The sound quality of the soundtrack is surprisingly good for a live album, especially one recorded under the circumstances of this one. The festival was a mess and, at times, the soundtrack reflects that. But Woodstock pretty much summarizes the second half of the sixties, both musically and culturally. I can't imagine not having this album somewhere in my collection.
We've reviewed some compilation albums and soundtracks already, and I've found that it's kind of hard for me to fully get into some of them because they aren't as cohesive as an actual album by one particular band. This Woodstock compilation is kind of a different monster though. Technically, it's a compilation just featuring a bunch of bands that played the festival, but with it all being recorded in the same place, it has a certain cohesiveness to it that makes it not feel jumbled like a typical soundtrack usually is.
Like my dad said, there isn't really much to say about Woodstock because it's all been said before. It was a legendary concert that will be talked about forever.

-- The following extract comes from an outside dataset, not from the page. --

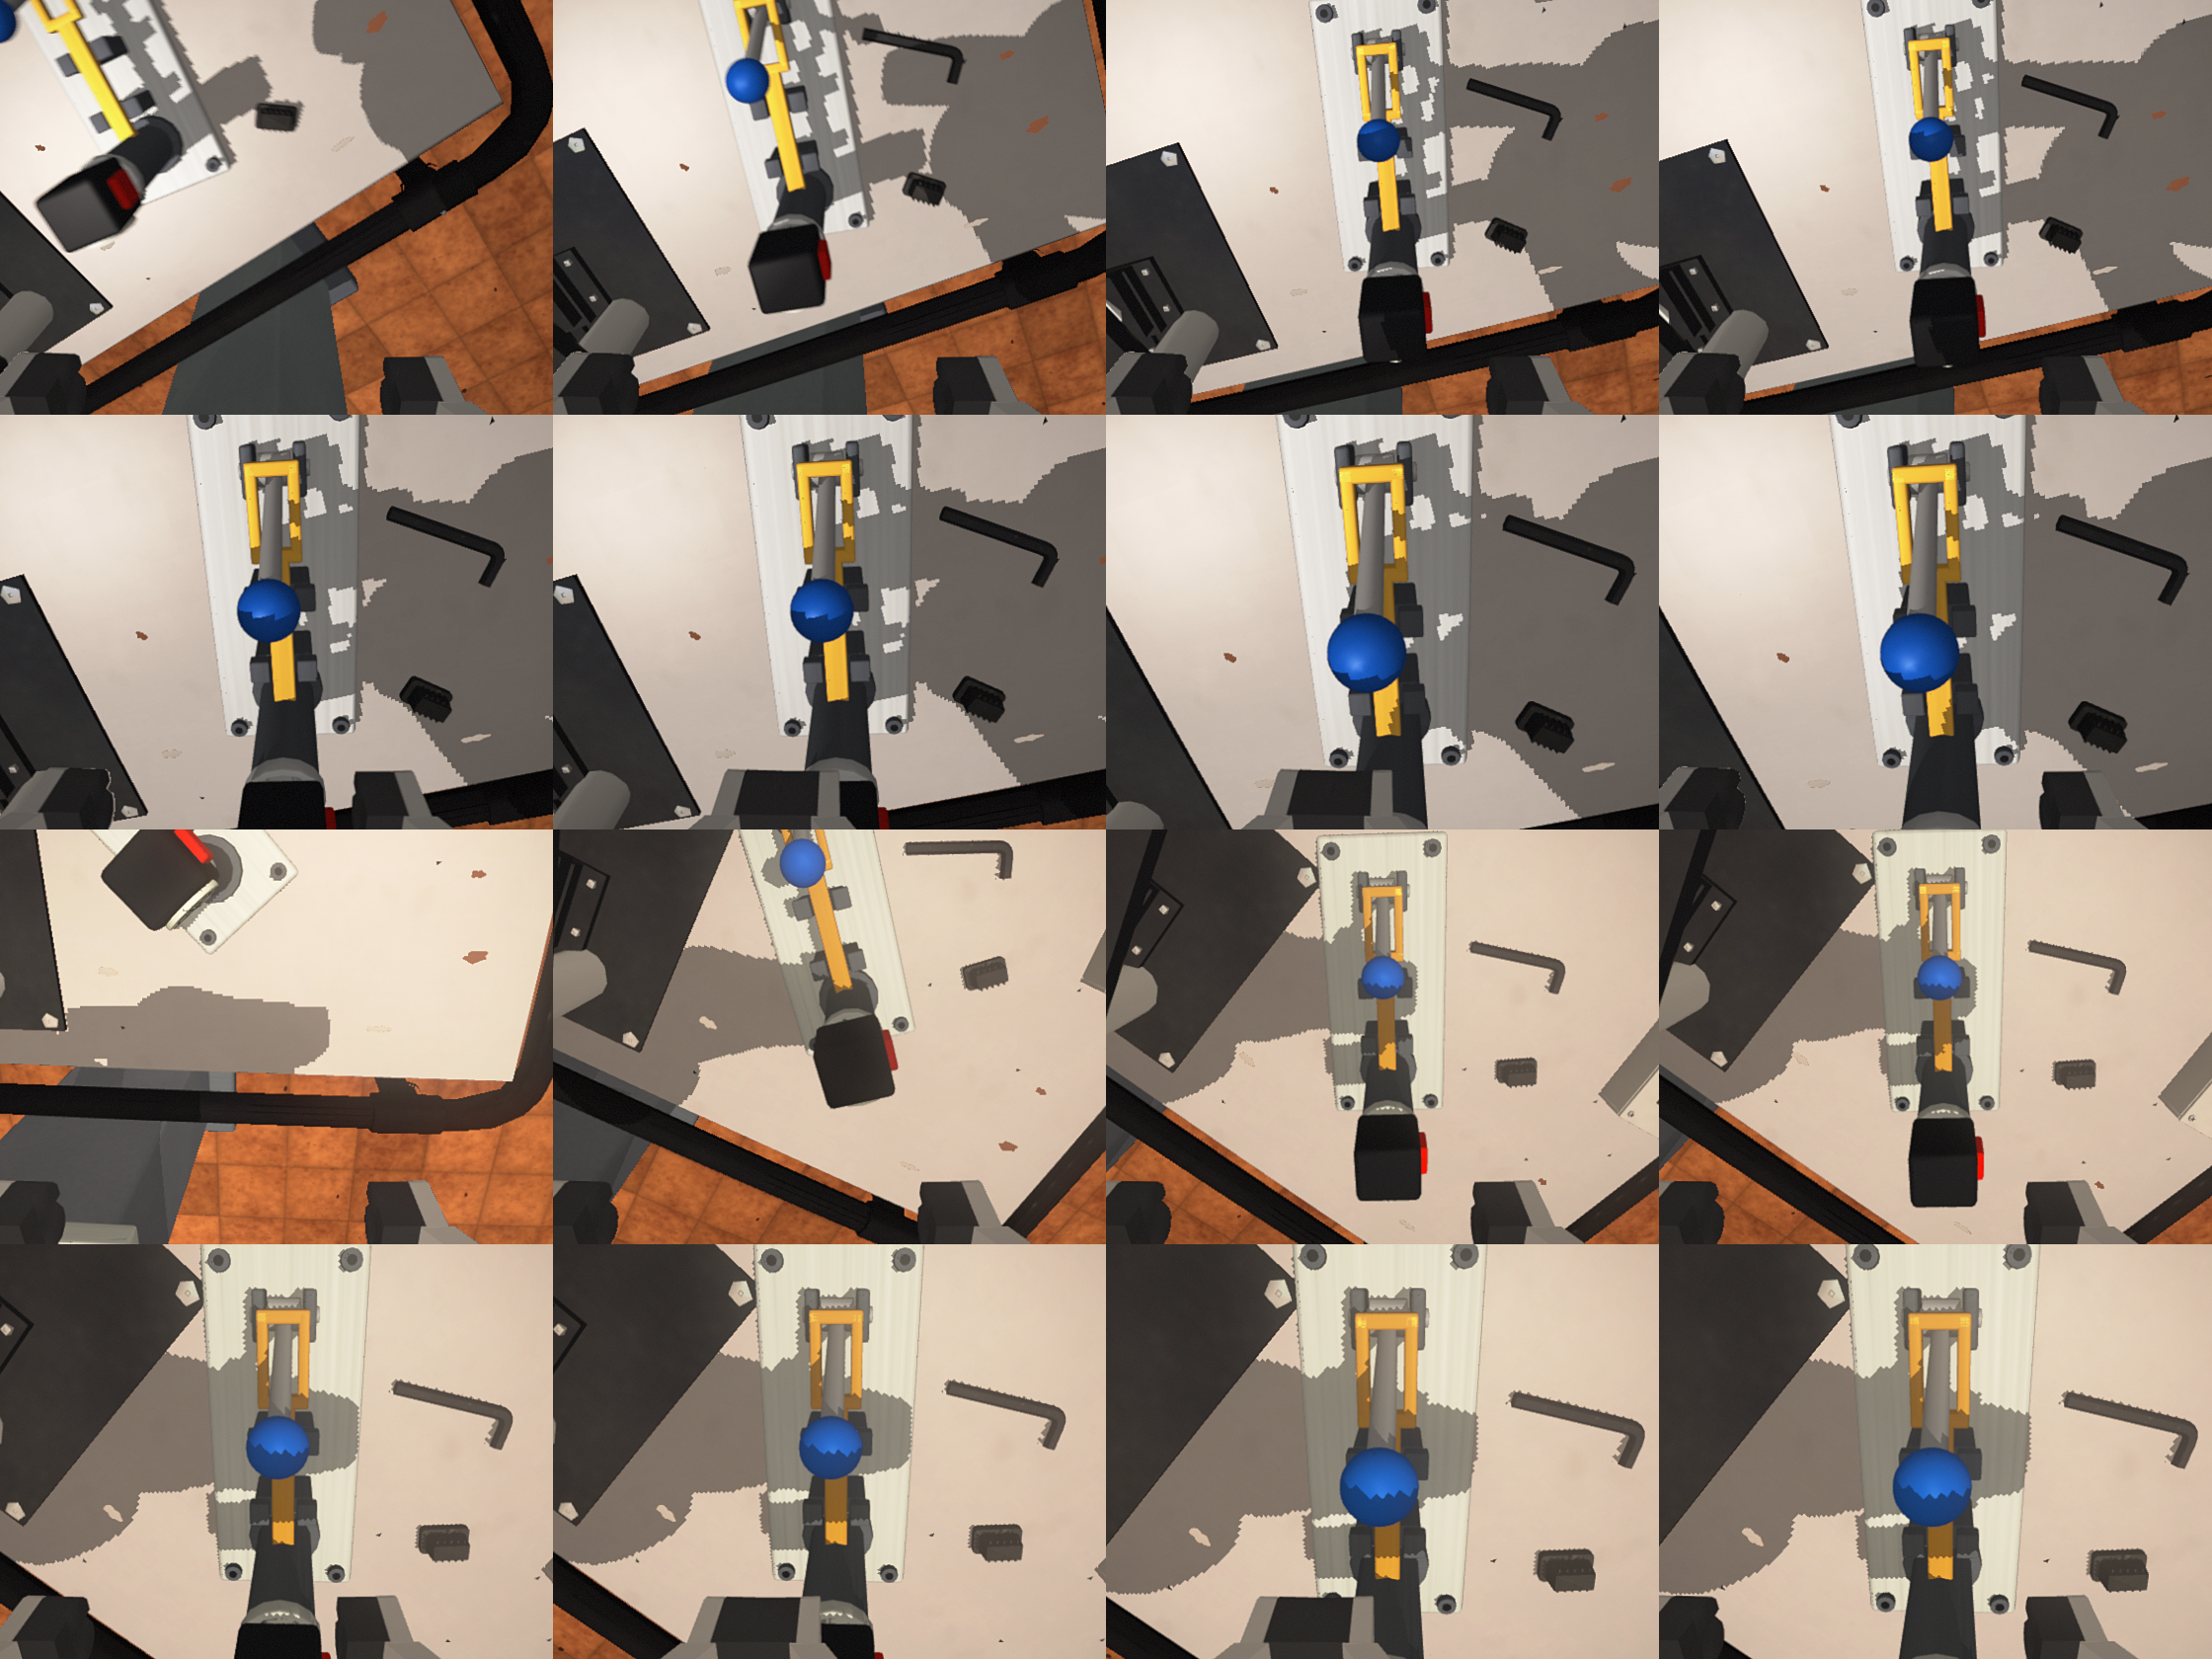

Everyone's seen or heard the notable performances, like Jimi Hendrix's "Star Spangled Banner" which is arguably the best performance of the entire festival.
My only real gripe with this is its length. Obviously, I understand why the people who put this comp together made it this long (in fact, it easily could have been longer) but my attention span was barely hanging on near the end.
Wednesday, August 20, 2014
Once again, I'm faced with the problem of not having the vocabulary to really discuss jazz.
However, what I can say about this Miles Davis record is that it surprised me. I really like "Kind of Blue" and expected more of the same, but this album has a wilder, sometimes almost uncontrolled feel to it. The sounds are deep and strong. In technical terms, this record is "freaking awesome."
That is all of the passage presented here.